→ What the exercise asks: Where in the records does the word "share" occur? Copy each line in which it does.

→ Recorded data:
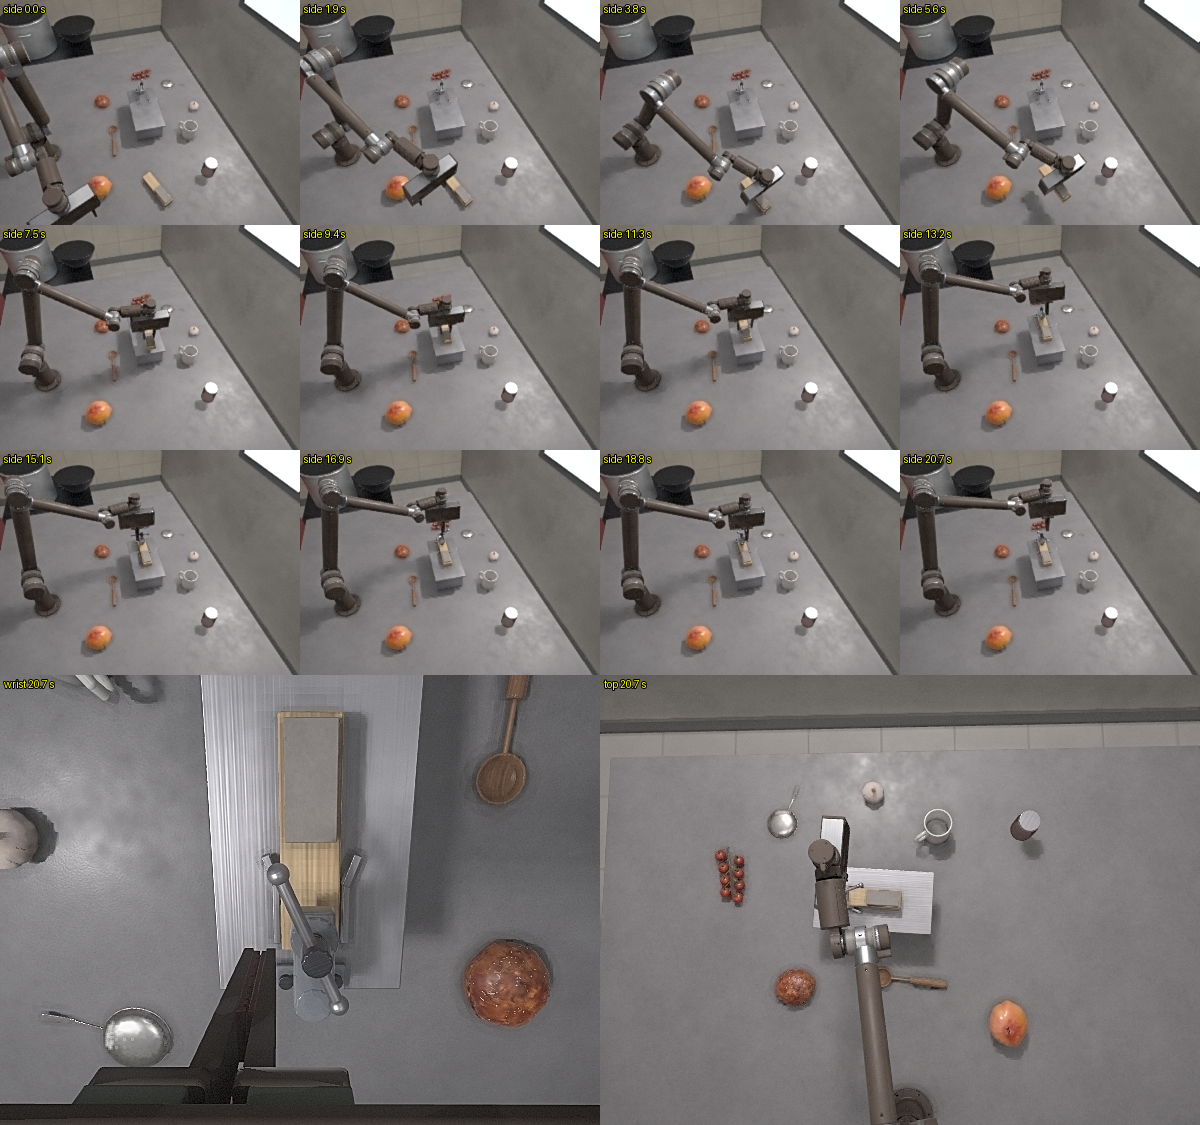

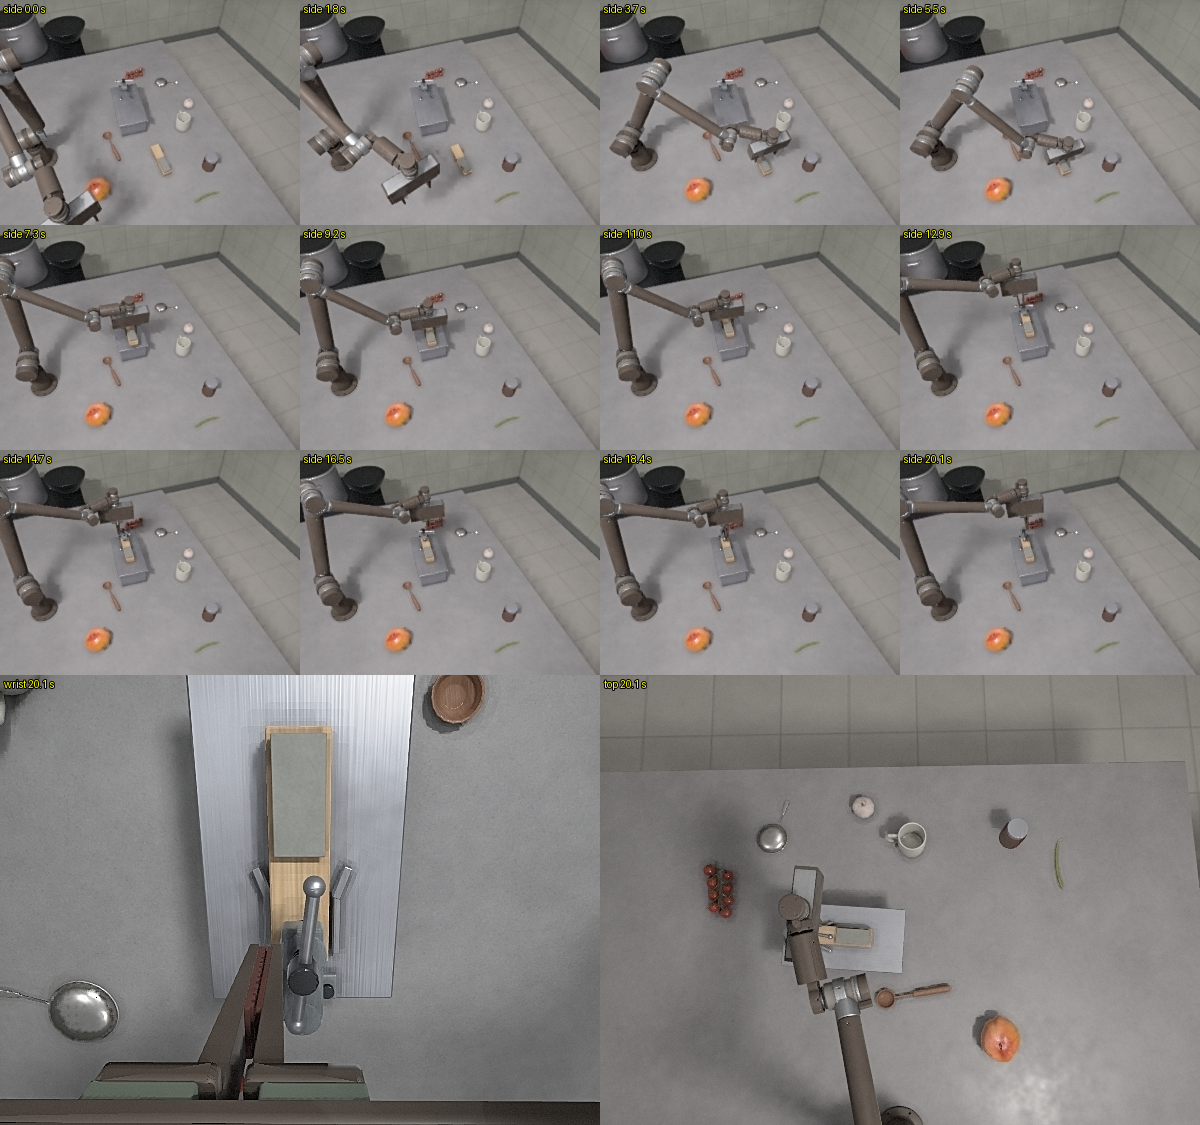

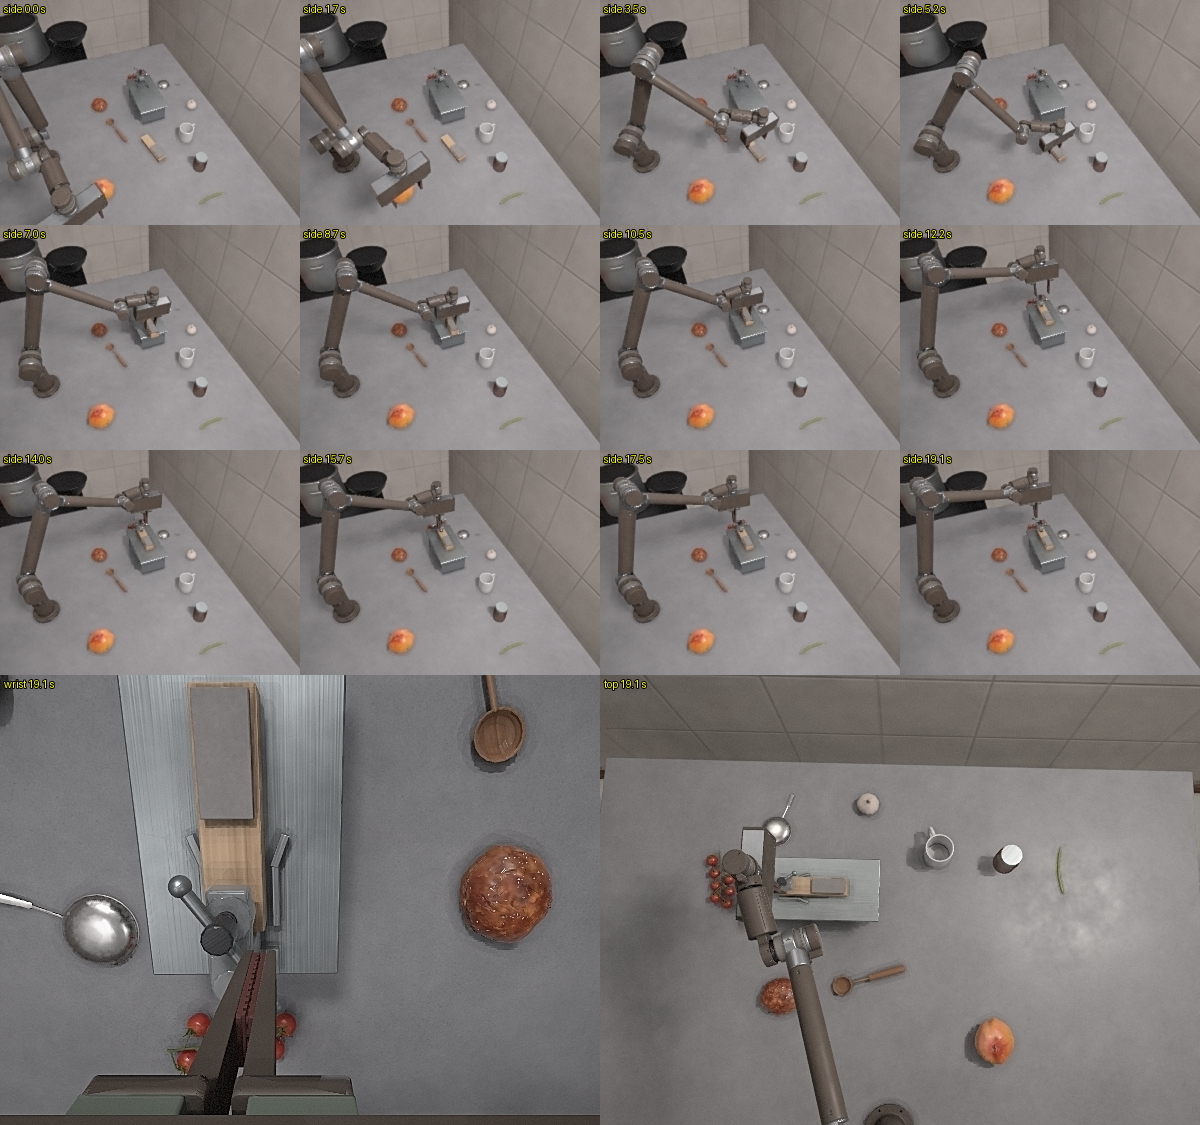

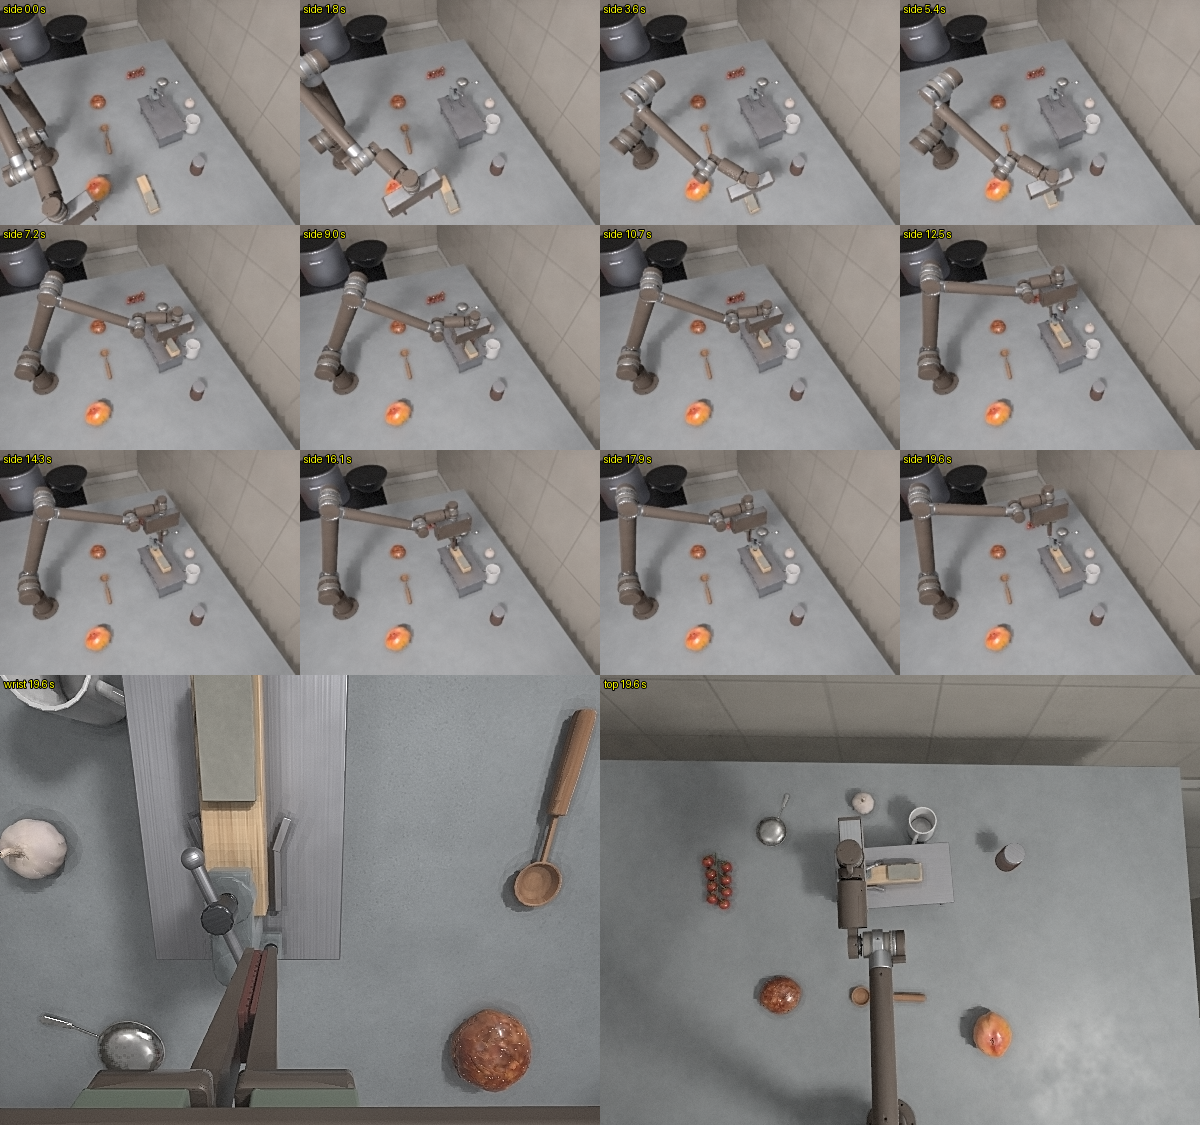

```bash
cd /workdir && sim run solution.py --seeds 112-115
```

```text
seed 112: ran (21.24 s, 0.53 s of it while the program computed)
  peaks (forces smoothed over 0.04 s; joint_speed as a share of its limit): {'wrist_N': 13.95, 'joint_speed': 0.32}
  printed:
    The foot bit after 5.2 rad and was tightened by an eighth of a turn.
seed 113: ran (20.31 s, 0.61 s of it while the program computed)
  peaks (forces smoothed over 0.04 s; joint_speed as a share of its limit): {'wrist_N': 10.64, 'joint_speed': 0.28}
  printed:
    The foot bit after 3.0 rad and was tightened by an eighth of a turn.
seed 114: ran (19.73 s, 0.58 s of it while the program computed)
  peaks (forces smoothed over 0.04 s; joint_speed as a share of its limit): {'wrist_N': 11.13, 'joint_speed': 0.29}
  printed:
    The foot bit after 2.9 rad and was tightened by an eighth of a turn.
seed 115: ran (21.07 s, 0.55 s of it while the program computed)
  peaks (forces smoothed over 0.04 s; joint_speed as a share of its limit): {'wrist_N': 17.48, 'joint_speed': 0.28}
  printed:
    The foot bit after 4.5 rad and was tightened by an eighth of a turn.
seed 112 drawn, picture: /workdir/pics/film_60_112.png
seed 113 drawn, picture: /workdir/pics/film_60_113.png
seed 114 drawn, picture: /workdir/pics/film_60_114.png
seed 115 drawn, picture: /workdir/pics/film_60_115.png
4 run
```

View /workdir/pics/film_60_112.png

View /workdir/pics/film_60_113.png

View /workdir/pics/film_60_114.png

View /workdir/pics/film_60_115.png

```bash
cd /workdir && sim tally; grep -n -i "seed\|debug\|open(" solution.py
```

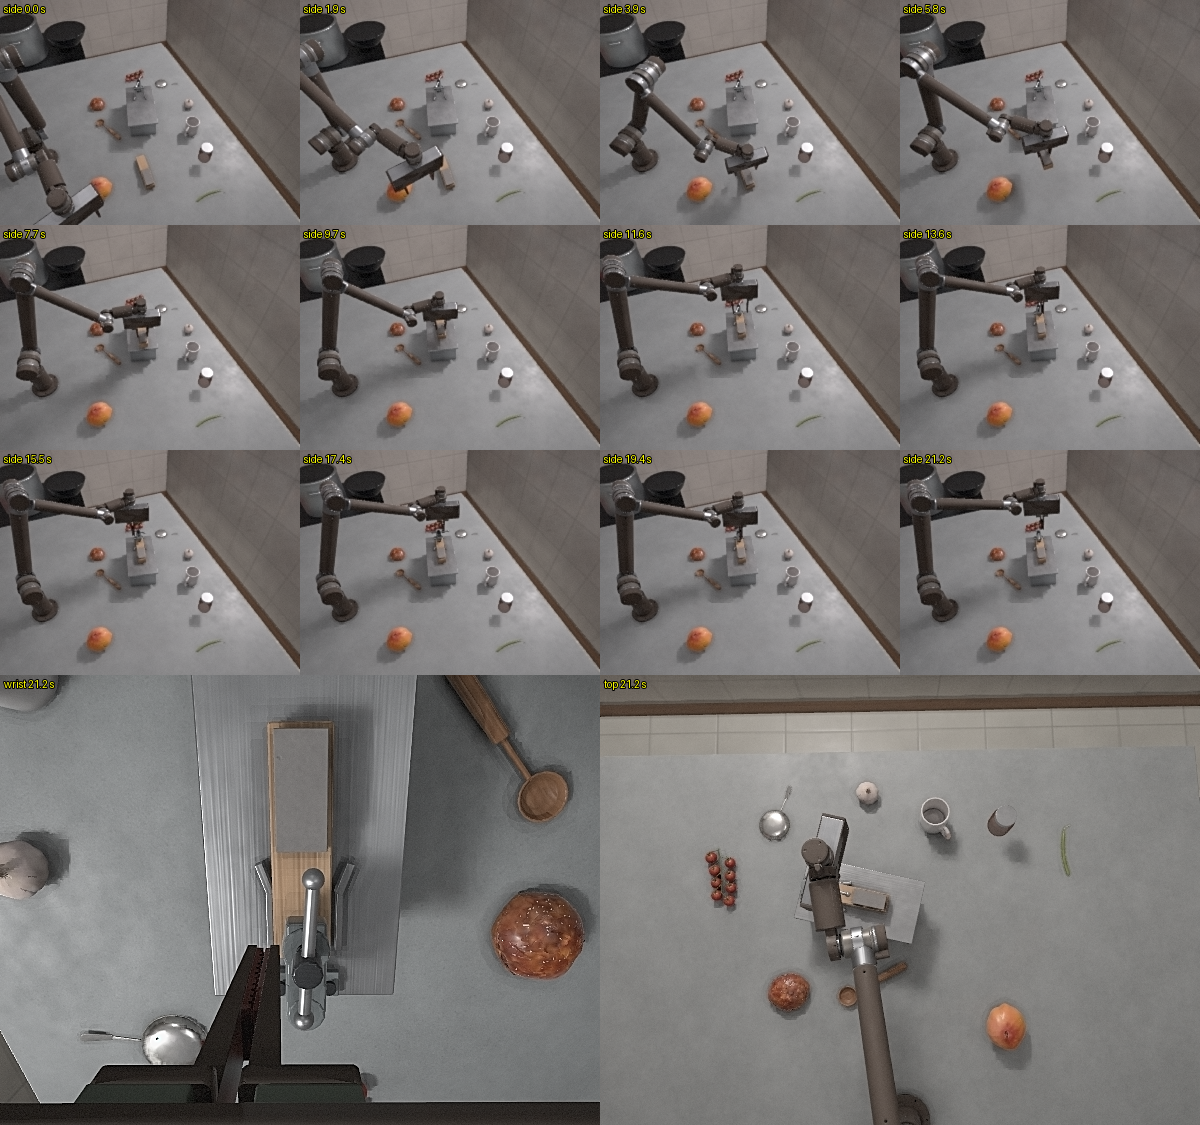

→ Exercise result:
  peaks (forces smoothed over 0.04 s; joint_speed as a share of its limit): {'wrist_N': 13.95, 'joint_speed': 0.32}
  peaks (forces smoothed over 0.04 s; joint_speed as a share of its limit): {'wrist_N': 10.64, 'joint_speed': 0.28}
  peaks (forces smoothed over 0.04 s; joint_speed as a share of its limit): {'wrist_N': 11.13, 'joint_speed': 0.29}
  peaks (forces smoothed over 0.04 s; joint_speed as a share of its limit): {'wrist_N': 17.48, 'joint_speed': 0.28}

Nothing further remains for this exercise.